Insightful develops and delivers software and solutions for predictive analytics that have enabled thousands of companies to discern the patterns, trends, and relationships hidden in the data they collect. Insightful solutions are used by companies and organizations where analytics are critical to success, including financial services, pharmaceuticals, biotechnology, telecommunications, energy, and manufacturing, as well as research institutions and military and nonmilitary government organizations.
The technology developed by Insightful Corporation (Insightful) under DARPA’s SBIR helps analysts work through documentation more quickly and efficiently than traditional technologies, such as keyword search or simple entity extraction software. The program comprises two distinct parts: (1) a new algorithm for latent semantic analysis, and (2) deep parsing technology for relationship extraction from unstructured information.
Latent semantic analysis is a promising technique with applications to enhanced keyword retrieval and cross-lingual retrieval. A number of government laboratories have built prototypes based on the ’90s-era Bell Labs Latent Semantic Indexing (LSI) algorithm. Insightful’s development of a new algorithm, labeled Latent Semantic Regression (LSR), is scalable to large data sets and forms the basis of the company’s InFact® product line. InFact® is a production quality, end-toend deployable software system that performs relationship extraction, text mining, and search.
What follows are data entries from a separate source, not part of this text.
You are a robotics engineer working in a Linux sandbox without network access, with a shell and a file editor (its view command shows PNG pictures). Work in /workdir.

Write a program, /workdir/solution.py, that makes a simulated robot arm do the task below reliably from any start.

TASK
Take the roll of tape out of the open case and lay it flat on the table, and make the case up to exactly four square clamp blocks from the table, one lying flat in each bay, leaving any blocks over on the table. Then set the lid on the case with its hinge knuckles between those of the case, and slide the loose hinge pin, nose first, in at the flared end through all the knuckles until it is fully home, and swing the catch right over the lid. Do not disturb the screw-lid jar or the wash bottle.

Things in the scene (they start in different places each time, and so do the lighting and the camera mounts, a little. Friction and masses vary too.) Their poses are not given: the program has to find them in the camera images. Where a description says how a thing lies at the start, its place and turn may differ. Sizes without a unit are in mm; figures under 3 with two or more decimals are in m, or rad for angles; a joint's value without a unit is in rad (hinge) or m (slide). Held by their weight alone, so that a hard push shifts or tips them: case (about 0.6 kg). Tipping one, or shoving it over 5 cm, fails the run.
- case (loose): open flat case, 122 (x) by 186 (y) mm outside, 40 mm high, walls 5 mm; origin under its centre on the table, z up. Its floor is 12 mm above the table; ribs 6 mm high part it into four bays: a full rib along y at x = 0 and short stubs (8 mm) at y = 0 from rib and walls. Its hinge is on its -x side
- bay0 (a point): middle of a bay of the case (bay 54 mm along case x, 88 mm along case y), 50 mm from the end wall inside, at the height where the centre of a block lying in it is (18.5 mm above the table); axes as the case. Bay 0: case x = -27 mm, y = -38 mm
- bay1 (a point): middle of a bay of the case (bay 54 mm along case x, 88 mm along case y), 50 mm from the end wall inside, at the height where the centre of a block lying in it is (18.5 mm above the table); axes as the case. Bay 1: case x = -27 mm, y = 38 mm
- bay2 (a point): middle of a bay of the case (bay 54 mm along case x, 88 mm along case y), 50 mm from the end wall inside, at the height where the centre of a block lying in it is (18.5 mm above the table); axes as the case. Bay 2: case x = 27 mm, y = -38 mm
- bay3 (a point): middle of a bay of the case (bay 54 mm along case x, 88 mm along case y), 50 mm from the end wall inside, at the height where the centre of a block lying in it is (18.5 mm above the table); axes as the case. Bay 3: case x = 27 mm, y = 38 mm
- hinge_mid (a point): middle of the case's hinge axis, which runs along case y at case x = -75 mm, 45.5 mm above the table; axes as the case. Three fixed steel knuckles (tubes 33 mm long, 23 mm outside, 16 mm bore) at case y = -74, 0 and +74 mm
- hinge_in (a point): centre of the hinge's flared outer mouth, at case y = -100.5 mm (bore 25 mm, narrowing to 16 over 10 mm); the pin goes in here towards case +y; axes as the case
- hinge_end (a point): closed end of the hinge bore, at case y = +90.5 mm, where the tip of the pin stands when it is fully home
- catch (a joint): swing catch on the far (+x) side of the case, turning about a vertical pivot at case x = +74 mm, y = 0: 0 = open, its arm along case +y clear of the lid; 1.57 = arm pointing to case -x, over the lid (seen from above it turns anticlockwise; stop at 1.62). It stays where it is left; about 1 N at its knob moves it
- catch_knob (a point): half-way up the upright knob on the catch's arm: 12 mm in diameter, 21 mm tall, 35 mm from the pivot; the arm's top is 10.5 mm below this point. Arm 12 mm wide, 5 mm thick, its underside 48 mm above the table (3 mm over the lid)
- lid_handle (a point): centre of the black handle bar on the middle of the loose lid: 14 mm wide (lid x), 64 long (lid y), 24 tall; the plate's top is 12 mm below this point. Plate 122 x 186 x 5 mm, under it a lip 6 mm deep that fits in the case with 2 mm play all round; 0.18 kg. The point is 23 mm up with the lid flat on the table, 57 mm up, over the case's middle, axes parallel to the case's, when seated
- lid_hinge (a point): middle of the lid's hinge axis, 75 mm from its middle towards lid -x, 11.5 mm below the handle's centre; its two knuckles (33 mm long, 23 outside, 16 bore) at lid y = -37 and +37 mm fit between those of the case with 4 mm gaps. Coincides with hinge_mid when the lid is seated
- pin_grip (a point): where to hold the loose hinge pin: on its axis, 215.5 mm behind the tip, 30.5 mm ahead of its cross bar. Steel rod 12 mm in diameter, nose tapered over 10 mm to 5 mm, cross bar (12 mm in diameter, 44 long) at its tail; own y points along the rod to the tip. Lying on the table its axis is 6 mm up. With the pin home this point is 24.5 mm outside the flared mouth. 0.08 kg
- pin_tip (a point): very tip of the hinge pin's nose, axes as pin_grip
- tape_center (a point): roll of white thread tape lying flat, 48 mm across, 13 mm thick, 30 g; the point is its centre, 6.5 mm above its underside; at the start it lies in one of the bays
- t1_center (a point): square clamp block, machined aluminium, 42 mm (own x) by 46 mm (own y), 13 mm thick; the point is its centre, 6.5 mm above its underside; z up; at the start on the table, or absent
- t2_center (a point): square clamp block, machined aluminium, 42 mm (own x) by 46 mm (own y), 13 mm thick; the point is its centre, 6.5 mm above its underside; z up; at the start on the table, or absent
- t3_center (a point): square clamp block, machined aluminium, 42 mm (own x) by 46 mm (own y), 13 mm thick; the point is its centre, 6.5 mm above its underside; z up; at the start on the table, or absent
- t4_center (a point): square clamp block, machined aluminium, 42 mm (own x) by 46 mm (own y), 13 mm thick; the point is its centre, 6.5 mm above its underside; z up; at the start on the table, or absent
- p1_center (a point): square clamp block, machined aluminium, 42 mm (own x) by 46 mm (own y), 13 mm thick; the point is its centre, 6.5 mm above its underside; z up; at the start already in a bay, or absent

According to Giovanni Marchisio, Vice President of Engineering-Text Analysis, LSR represents a major step forward for the company. “The creative leap involved a deep understanding of computational techniques. We realized that the LSI algorithm, which everyone else uses to perform latent semantic analysis, is only a special solution of a more general computational problem. Our prototype replaced the core algorithm for LSI with the best of many computational alternatives that are available to solve the more general problem, resulting in a substantial increase in scalability and in an improvement in speed of several orders of magnitude.”
The deep parsing effort initiated under DARPA’s SBIR program produced the first prototype of a search engine that can understand and retrieve relationships facts and trends. Intelligence analysts and pharmaceutical researchers have requirements for search functionality that goes well beyond simple keyword search and involves an understanding of relationships and facts.
InFact® understands far more than keyword searches—it understands facts and actions. In a search for ‘blackhawk,’ a type of military helicopter, InFact® generates an aggregated list of all combat situations where the Blackhawk helicopter was deployed in the recent past, including all locations and military units that employ it, along with information about acquisition and maintenance costs and much more.
Insightful’s technology is finding its way into a number of military applications, including use as an advanced search engine and as an information extraction tool. In information extraction, InFact® can process millions of heterogeneous document sources and automatically populate databases with information it has understood and extracted across all documents it has read.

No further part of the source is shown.